Débat autour du film « Le Cauchemar de Darwin »

Infos

Le groupe qui organise la soirée du 17 juin à la Fémis demande des volontaires sup­plé­men­taires pour les aider l’après-midi pour préparer la salle.

Rappel de la soirée Hommage à Hélène Viard qui aura lieu le 23 juin et pendant laquelle des extraits du film qu’elle a réalisé et de quelques autres films qu’elle a monté seront projetés. Début de la soirée à 19 h 45, projection suivi d’un verre.

Le Manifeste inter-​associations concernant les stages conven­tion­nés est soutenu par de nouvelles asso­cia­tions notamment les cadreurs (AFCF), les régisseurs (AFR) et l’ARDA (res­pon­sables de dis­tri­bu­tion artistique).

Concernant les inter­mit­tents, la proposition de loi PPL est toujours soutenue par 470 par­le­men­taires et un communiqué signé par l’AFC, AFCF, LSA et LMA a été remis à M. Jean-​Louis Debré pour que le vote de cette loi soit mis à l’ordre du jour de l’Assemblée nationale pro­chai­ne­ment.

Une adhérente qui avait été malmenée lors d’un montage en début d’année n’a pas obtenu gain de cause en référé auprès des prud’hommes qui se sont déclarés incom­pé­tents sur la plupart des points. Elle doit engager une procédure sur le fond, mais on peut noter de bonnes nouvelles quand même : le CNC ayant été très réceptif à son récit et choqué par de tels agissements a gelé le fonds de soutien du producteur et pour l’instant celui-​ci lui a remboursé sur factures la totalité de ses frais de repas.
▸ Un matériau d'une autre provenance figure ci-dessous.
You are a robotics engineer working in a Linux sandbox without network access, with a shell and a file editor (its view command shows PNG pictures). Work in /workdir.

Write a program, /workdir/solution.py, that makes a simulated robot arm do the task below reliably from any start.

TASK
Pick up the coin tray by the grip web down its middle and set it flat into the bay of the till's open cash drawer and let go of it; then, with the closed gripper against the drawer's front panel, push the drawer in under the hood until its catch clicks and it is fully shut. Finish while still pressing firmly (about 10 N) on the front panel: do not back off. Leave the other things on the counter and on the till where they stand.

Elle a été radiée des Assedics mais remercie cha­leu­reu­se­ment ceux qui connaissant sa situation difficile lui ont fourni du travail (notamment parmi Les Monteurs associés).

L’atelier de veille tech­no­lo­gique HD nou­vel­le­ment créé cherche un nombre plus conséquent de personnes par­ti­ci­pantes. N’hésitez pas à faire part de vos expériences à Jean-​Pierre Bloc.

Rencontre avec Denise Vindevogel et Hubert Sauper, monteuse et réalisateur du docu­men­taire « Le cauchemar de Darwin »

Nous avons commencé par demander à Denise Vindevogel de nous parler de la situation du cinéma et en particulier du montage en Belgique. La production est moindre qu’en France et les monteurs moins nombreux. Ils se connaissent par petits groupes. Dans les années 60, les premiers pro­fes­sion­nels sortant des écoles belges étaient toujours des tra­vailleurs indé­pen­dants. Une mobi­li­sa­tion a eu lieu dans les années 70 pour obtenir le statut de salarié. D.V. a participé à une tentative de création d’association de monteurs au moment de l’arrivée de la vidéo mais celle-​ci a très vite pris fin en raison d’un désaccord majeur concernant les conditions d’admission (certains voulaient des conditions très dures et d’autres une large ouverture à tous les profils et niveaux d’expérience). La Belgique a longtemps profité de la délo­ca­li­sa­tion de films français grâce aux subventions et à leurs tarifs inférieurs aux nôtres. Mais les producteurs français ont fini par trouver encore moins cher ailleurs, en Europe de l’est et les régions françaises ont augmenté leurs aides pour faire revenir les tournages sur le territoire. Les Palmes d’or obtenues ne font pas augmenter le nombre de projets produits.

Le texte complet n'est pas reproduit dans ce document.